4.    AGREEMENT: This Agreement, including the “Standard Terms and Conditions” set forth in Exhibit A and any Additional
Services Exhibits attached hereto contains the entire understanding and supersedes all prior understandings among the parties relating to the subject matter herein and the subject matter of any Additional Services Exhibit attached hereto, and this
Agreement cannot be changed except in a writing executed by both parties. The Agreement may be signed in counterparts and signed or transmitted electronically or manually. 

The parties shall indicate their acceptance of this entire Agreement by signing in the spaces provided for below. 

ACCEPTED AND AGREED: 
  

									
		 	SERVICE PROVIDER	 	SSAN or EIN for 1099: ###-##-####
		 		 		 		 	Cell Phone #: 571-432-7376
	        	 	Sign:	 	 /s/ Devin Emery
	 	                            	 	Email Address: devinmccueemery@gmail.com
		 		 	 Devin Emery
	 		 	
			
		 	CURIOSITY INC.	 	
					
		 	By:	 	 /s/ Tia Cudahy
	 		 	
		 		 	 Tia Cudahy
	 		 	
		 		 	 Chief Operating Officer
	 		 	

 EXHIBIT A 

STANDARD TERMS AND CONDITIONS 

 

 1.    WORK FOR HIRE/ASSIGNMENT OF RIGHTS: In consideration of the compensation set
forth herein, any and all material of whatever kind or nature, at any time heretofore or hereafter written, composed, created, designed, developed, added, submitted, furnished or interpolated by Service Provider pursuant to this Agreement
(including, without limitation, all ideas, concepts, suggestions, source code, tooling, programs and data created for CS or otherwise created for this agreement, literary material and other material, whether in writing or not in writing, and in
whatever stage of completion), and all of the results and proceeds of Service Provider’s Services at any time rendered or to be rendered under this Agreement (all such material and all such results and proceeds being referred to collectively as
the “Results and Proceeds”) shall be deemed “works-made-for-hire” for CS within the meaning of the United States copyright law, with CS being the
sole author and owner of all rights thereof, including, but not limited to, all copyrights and all extensions and renewals of copyrights. Service Provider acknowledges that this Agreement represents a complete
buy-out by CS from Service Provider with respect to all rights in Service Provider’s Services, any Additional Services and all Results and Proceeds, unless otherwise expressly enumerated in any subsequent
Additional Services Exhibit. As a buy-out, Service Provider shall have no rights of any type or nature whatsoever in or to the Results and Proceeds, nor shall Service Provider be entitled to any royalty,
commission or other payment with respect to CS’s exploitation of the Results and Proceeds other than as otherwise set forth in any applicable Additional Services Exhibit. In the event the Results and Proceeds are not found to be works-made-for-hire or, if for any reason, any Results and Proceeds can not be owned as a buy-out by CS without an assignment of
rights, Service Provider hereby assigns any and all copyrights, trademarks (together with all goodwill), trade secrets, patents and other rights in and to all Results and Proceeds to CS throughout the world in perpetuity together with all assignment
extensions, renewals and revivals. Service Provider hereby waives any and all so-called moral rights, or any other similar rights. 
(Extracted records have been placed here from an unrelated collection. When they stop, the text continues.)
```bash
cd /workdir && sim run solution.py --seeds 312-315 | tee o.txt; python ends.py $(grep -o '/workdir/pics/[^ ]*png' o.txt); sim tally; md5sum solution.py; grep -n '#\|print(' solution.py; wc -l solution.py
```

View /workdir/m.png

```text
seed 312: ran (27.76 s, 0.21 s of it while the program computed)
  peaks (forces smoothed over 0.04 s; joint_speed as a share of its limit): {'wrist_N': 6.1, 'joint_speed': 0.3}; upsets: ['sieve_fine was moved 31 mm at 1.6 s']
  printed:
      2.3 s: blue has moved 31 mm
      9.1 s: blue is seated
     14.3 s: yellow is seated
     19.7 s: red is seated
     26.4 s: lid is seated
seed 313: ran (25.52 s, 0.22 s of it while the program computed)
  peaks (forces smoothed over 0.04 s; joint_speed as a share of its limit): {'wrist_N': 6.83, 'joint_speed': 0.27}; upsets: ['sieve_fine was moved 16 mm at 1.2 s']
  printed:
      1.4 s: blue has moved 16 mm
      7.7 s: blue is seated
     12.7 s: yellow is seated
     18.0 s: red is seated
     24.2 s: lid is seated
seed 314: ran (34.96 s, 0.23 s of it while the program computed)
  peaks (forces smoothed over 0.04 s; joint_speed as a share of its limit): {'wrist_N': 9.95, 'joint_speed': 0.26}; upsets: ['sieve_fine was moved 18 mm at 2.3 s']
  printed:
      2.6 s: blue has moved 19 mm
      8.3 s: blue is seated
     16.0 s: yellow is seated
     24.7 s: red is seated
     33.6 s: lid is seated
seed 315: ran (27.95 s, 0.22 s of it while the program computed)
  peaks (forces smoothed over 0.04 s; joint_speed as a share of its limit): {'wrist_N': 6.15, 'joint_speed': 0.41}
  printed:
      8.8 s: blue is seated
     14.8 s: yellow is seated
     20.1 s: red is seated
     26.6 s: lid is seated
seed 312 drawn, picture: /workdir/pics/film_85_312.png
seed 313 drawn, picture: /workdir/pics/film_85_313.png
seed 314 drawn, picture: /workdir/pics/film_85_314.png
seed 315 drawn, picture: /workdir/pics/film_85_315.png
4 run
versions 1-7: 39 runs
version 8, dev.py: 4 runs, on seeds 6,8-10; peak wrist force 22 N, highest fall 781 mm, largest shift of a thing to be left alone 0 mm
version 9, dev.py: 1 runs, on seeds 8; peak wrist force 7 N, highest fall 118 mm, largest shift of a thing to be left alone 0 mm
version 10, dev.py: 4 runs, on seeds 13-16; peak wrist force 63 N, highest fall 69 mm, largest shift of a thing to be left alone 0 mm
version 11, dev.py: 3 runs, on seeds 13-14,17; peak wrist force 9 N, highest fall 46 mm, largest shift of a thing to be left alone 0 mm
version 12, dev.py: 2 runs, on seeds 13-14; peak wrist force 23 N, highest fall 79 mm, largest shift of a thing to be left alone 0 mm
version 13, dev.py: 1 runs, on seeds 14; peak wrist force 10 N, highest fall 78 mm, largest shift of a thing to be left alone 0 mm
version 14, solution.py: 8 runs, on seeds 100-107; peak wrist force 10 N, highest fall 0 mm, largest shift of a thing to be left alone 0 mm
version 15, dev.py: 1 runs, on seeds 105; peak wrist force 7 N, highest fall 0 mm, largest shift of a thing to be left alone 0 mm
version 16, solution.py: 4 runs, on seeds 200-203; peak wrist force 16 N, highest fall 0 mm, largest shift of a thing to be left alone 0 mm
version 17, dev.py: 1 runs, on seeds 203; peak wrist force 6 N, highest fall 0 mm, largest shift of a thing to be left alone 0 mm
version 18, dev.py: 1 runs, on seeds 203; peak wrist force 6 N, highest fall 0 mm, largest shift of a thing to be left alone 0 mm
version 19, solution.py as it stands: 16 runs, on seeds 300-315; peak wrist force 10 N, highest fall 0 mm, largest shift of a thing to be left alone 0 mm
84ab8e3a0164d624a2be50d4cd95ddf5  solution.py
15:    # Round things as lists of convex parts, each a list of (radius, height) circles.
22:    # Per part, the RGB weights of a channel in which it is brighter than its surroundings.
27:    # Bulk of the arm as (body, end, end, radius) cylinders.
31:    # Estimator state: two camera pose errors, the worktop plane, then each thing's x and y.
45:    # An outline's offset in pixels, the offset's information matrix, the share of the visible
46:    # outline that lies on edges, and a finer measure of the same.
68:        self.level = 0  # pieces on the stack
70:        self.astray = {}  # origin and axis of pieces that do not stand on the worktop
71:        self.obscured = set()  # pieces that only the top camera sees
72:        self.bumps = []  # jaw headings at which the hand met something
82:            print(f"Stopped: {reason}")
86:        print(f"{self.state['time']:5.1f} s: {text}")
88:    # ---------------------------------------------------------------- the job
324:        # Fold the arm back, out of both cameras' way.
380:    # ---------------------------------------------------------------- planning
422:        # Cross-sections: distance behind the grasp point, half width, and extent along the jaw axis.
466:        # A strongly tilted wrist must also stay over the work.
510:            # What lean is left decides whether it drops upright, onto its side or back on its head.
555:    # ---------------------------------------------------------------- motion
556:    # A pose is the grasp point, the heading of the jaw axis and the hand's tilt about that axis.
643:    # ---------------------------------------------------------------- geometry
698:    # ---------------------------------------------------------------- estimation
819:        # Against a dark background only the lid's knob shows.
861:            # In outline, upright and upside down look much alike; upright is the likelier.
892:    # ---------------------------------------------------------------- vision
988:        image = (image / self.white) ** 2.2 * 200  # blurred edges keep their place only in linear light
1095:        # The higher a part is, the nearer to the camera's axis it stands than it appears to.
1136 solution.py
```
2.    WARRANTIES: Service Provider represents and warrants to CS that (a) Service Provider is fully authorized to enter into
and perform its obligations under this Agreement, and (b) the Services rendered shall be in compliance with all applicable laws, rules and regulations, and (c) none of the Results and Proceeds, any materials included therein or component
thereof, or the possession or exploitation thereof by CS or by any end user, in any manner throughout the world in perpetuity will violate any law or right of any kind or give rise to any actionable liability, or infringe on any rights of any third
party, including, but not limited to, copyright, patent, trademark, unfair competition, or contract rights, or contain unlicensed confidential or proprietary material. 

3.    SURVIVING OBLIGATIONS: The parties’ representations, warranties and confidentiality obligations shall remain in effect
following the termination or expiration of this Agreement, and any such termination or expiration shall have no effect on the rights in the Results and Proceeds granted to CS. Service Provider’s nonsolicitation covenant contained in Paragraph
10(g) shall survive termination or expiration of the Agreement in accordance with its terms. 
 4.    ASSIGNMENT: Service
Provider may not assign this Agreement or any of its obligations to any third party, it being understood that Service Provider’s services are unique and non-fungible in nature. CS may freely assign any
and all rights and obligations under this Agreement in whole or in part to any company owned or operated (in whole or in part) by CS (a “CS-Related Entity”) or to any other party. Should any CS-Related Entity enter into this Agreement pursuant to an Additional Services Exhibit, CS hereby assigns all of its rights and obligations under this Agreement to that
CS-Related Entity for the purposes of the applicable Additional Services Exhibit only. 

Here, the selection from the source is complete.